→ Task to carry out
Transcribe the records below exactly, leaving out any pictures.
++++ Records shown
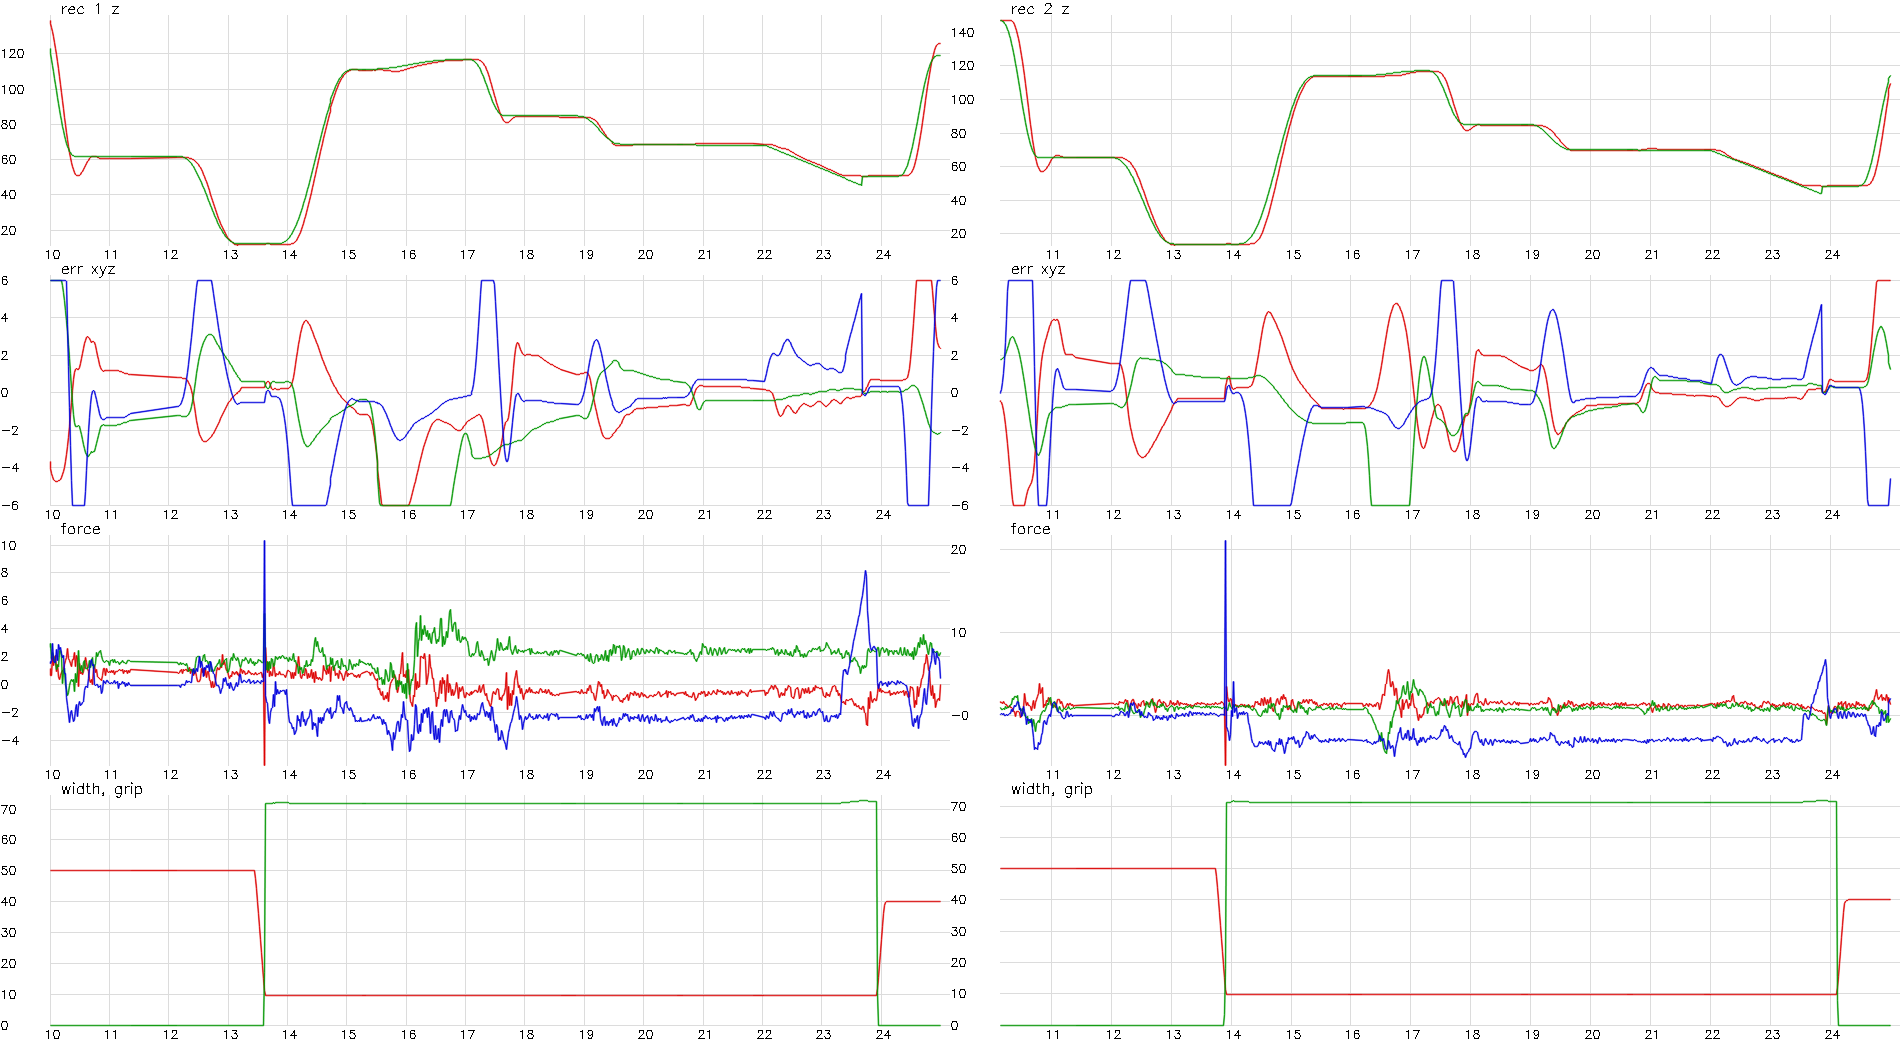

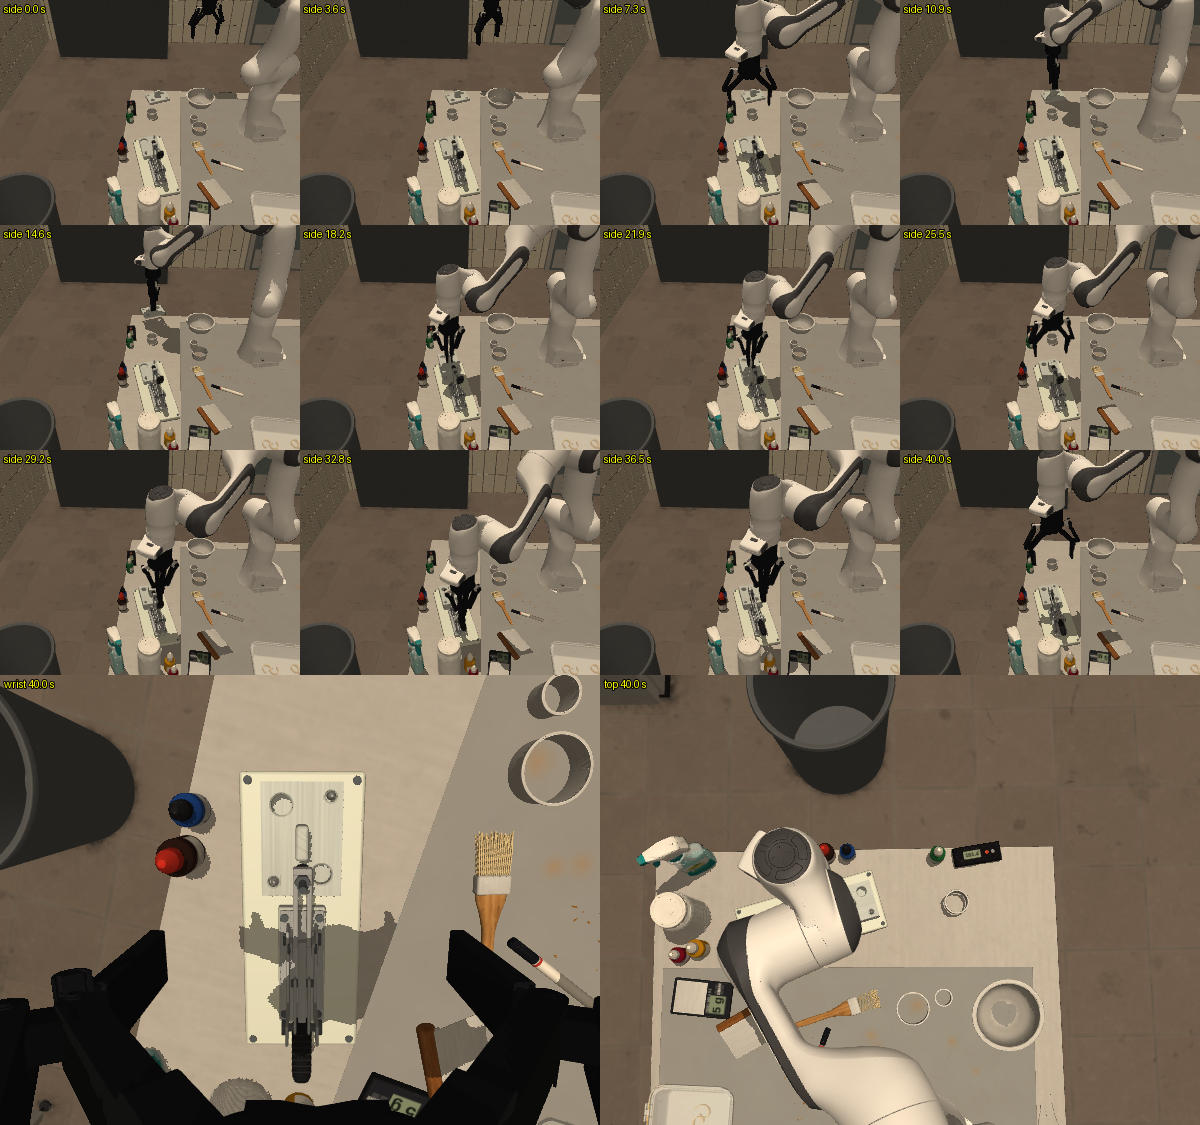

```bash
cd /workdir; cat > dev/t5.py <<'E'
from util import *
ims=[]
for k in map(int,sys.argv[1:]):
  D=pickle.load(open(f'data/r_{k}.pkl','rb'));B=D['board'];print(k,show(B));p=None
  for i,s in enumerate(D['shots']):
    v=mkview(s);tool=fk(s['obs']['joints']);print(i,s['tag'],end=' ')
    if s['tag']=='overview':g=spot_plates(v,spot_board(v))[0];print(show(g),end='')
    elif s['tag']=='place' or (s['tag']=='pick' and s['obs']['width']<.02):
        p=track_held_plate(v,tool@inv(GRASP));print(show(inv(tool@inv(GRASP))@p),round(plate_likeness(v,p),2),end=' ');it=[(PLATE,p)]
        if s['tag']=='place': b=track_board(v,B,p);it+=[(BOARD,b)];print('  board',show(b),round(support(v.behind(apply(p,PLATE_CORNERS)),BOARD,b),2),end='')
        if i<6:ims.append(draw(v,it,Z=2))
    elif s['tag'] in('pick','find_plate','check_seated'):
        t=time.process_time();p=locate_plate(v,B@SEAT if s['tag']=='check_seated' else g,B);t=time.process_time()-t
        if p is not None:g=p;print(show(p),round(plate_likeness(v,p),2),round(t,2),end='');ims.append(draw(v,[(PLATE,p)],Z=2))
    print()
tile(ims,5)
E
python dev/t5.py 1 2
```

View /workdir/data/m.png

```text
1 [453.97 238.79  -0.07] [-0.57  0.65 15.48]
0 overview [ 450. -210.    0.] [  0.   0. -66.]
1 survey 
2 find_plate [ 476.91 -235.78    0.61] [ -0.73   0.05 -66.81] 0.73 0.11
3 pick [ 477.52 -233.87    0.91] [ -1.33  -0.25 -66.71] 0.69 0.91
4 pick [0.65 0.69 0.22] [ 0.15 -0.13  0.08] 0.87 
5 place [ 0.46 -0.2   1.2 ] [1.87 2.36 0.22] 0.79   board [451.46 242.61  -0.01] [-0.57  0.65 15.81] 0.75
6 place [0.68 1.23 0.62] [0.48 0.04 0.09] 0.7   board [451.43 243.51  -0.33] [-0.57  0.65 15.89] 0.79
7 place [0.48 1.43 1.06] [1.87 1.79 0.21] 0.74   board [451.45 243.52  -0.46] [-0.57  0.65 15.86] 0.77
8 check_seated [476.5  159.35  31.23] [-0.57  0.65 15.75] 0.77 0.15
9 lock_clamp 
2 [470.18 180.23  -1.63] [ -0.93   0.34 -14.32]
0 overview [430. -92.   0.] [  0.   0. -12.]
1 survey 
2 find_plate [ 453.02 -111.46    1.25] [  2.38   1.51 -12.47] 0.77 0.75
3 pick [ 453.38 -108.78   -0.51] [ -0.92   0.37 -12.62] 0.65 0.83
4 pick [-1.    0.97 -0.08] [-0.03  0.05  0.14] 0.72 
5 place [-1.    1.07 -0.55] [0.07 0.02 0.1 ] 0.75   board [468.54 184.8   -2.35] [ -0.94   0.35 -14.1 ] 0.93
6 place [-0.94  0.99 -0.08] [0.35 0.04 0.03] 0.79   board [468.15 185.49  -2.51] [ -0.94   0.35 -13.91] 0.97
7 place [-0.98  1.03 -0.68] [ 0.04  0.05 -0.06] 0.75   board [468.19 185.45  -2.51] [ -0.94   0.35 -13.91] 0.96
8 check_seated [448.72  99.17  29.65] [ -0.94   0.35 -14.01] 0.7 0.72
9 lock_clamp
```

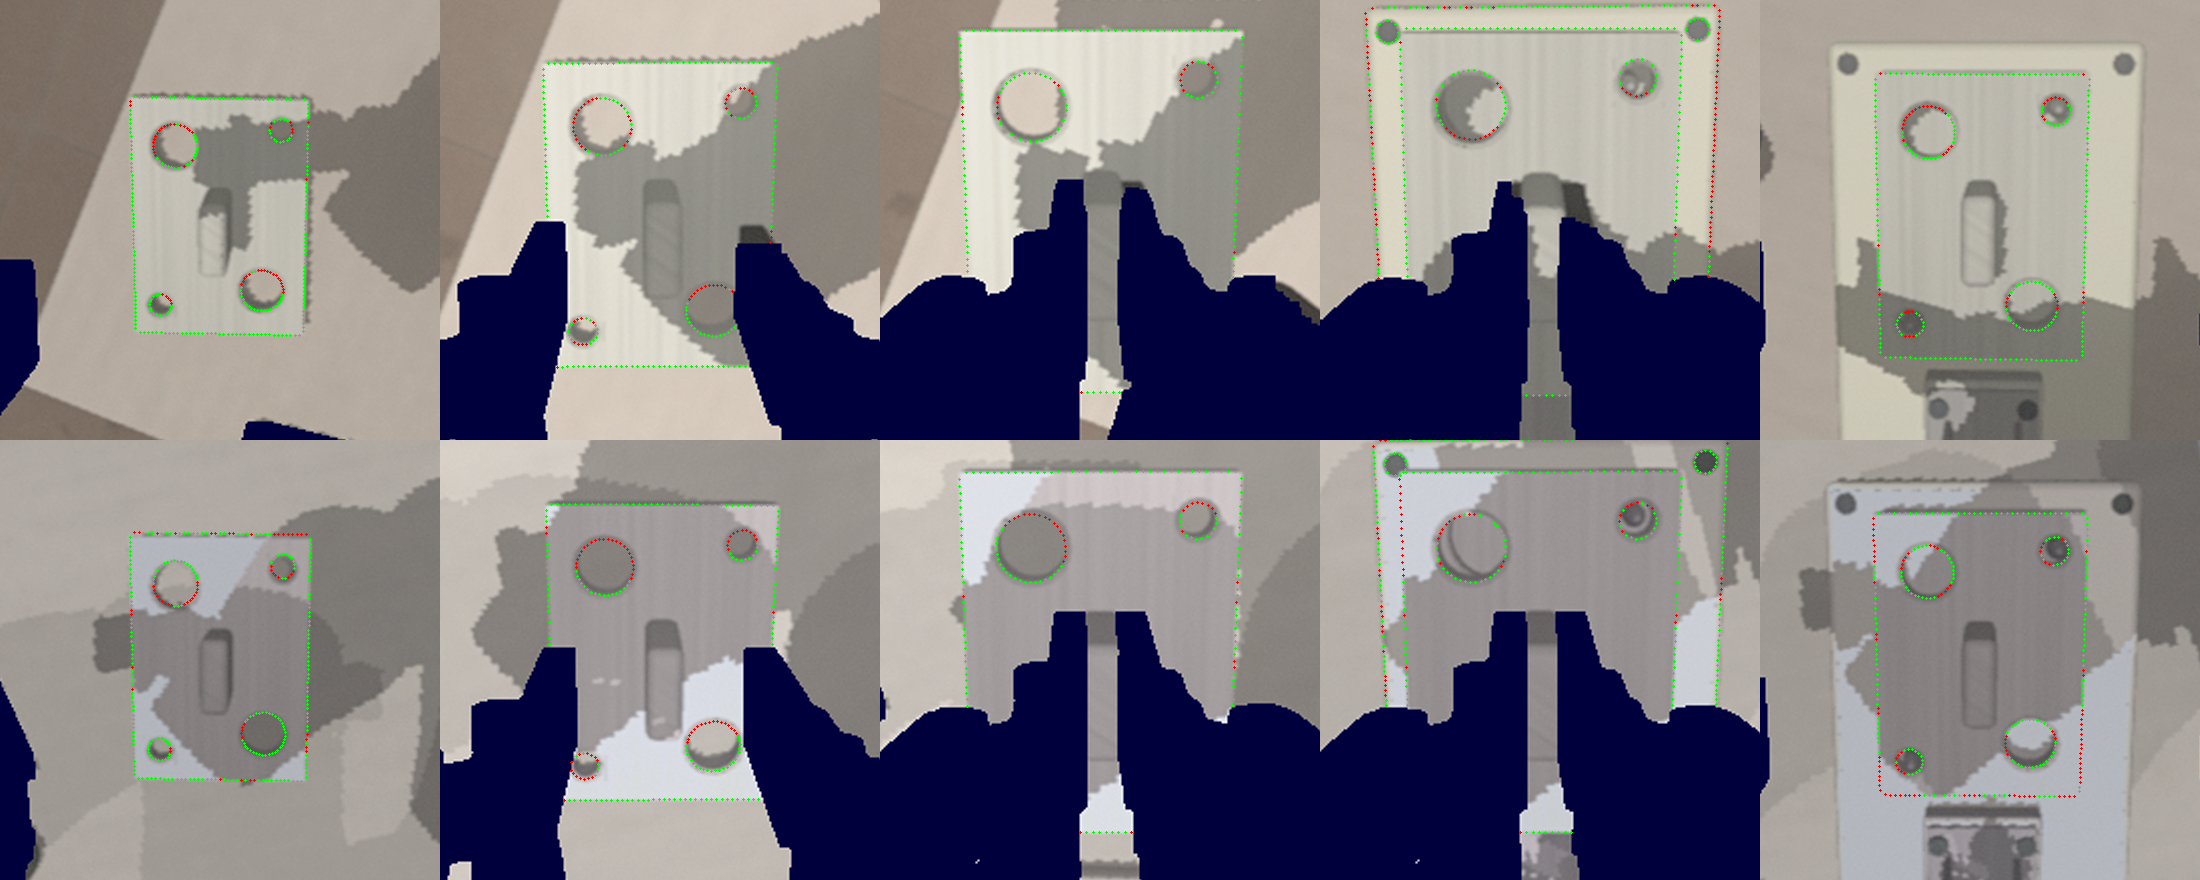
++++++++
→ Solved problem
```bash
cd /workdir; cat > dev/t5.py <<'E'
from util import *
ims=[]
for k in map(int,sys.argv[1:]):
  D=pickle.load(open(f'data/r_{k}.pkl','rb'));B=D['board'];print(k,show(B));p=None
  for i,s in enumerate(D['shots']):
    v=mkview(s);tool=fk(s['obs']['joints']);print(i,s['tag'],end=' ')
    if s['tag']=='overview':g=spot_plates(v,spot_board(v))[0];print(show(g),end='')
    elif s['tag']=='place' or (s['tag']=='pick' and s['obs']['width']<.02):
        p=track_held_plate(v,tool@inv(GRASP));print(show(inv(tool@inv(GRASP))@p),round(plate_likeness(v,p),2),end=' ');it=[(PLATE,p)]
        if s['tag']=='place': b=track_board(v,B,p);it+=[(BOARD,b)];print('  board',show(b),round(support(v.behind(apply(p,PLATE_CORNERS)),BOARD,b),2),end='')
        if i<6:ims.append(draw(v,it,Z=2))
    elif s['tag'] in('pick','find_plate','check_seated'):
        t=time.process_time();p=locate_plate(v,B@SEAT if s['tag']=='check_seated' else g,B);t=time.process_time()-t
        if p is not None:g=p;print(show(p),round(plate_likeness(v,p),2),round(t,2),end='');ims.append(draw(v,[(PLATE,p)],Z=2))
    print()
tile(ims,5)
E
python dev/t5.py 1 2
```

View /workdir/data/m.png

```text
1 [453.97 238.79  -0.07] [-0.57  0.65 15.48]
0 overview [ 450. -210.    0.] [  0.   0. -66.]
1 survey 
2 find_plate [ 476.91 -235.78    0.61] [ -0.73   0.05 -66.81] 0.73 0.11
3 pick [ 477.52 -233.87    0.91] [ -1.33  -0.25 -66.71] 0.69 0.91
4 pick [0.65 0.69 0.22] [ 0.15 -0.13  0.08] 0.87 
5 place [ 0.46 -0.2   1.2 ] [1.87 2.36 0.22] 0.79   board [451.46 242.61  -0.01] [-0.57  0.65 15.81] 0.75
6 place [0.68 1.23 0.62] [0.48 0.04 0.09] 0.7   board [451.43 243.51  -0.33] [-0.57  0.65 15.89] 0.79
7 place [0.48 1.43 1.06] [1.87 1.79 0.21] 0.74   board [451.45 243.52  -0.46] [-0.57  0.65 15.86] 0.77
8 check_seated [476.5  159.35  31.23] [-0.57  0.65 15.75] 0.77 0.15
9 lock_clamp 
2 [470.18 180.23  -1.63] [ -0.93   0.34 -14.32]
0 overview [430. -92.   0.] [  0.   0. -12.]
1 survey 
2 find_plate [ 453.02 -111.46    1.25] [  2.38   1.51 -12.47] 0.77 0.75
3 pick [ 453.38 -108.78   -0.51] [ -0.92   0.37 -12.62] 0.65 0.83
4 pick [-1.    0.97 -0.08] [-0.03  0.05  0.14] 0.72 
5 place [-1.    1.07 -0.55] [0.07 0.02 0.1 ] 0.75   board [468.54 184.8   -2.35] [ -0.94   0.35 -14.1 ] 0.93
6 place [-0.94  0.99 -0.08] [0.35 0.04 0.03] 0.79   board [468.15 185.49  -2.51] [ -0.94   0.35 -13.91] 0.97
7 place [-0.98  1.03 -0.68] [ 0.04  0.05 -0.06] 0.75   board [468.19 185.45  -2.51] [ -0.94   0.35 -13.91] 0.96
8 check_seated [448.72  99.17  29.65] [ -0.94   0.35 -14.01] 0.7 0.72
9 lock_clamp
```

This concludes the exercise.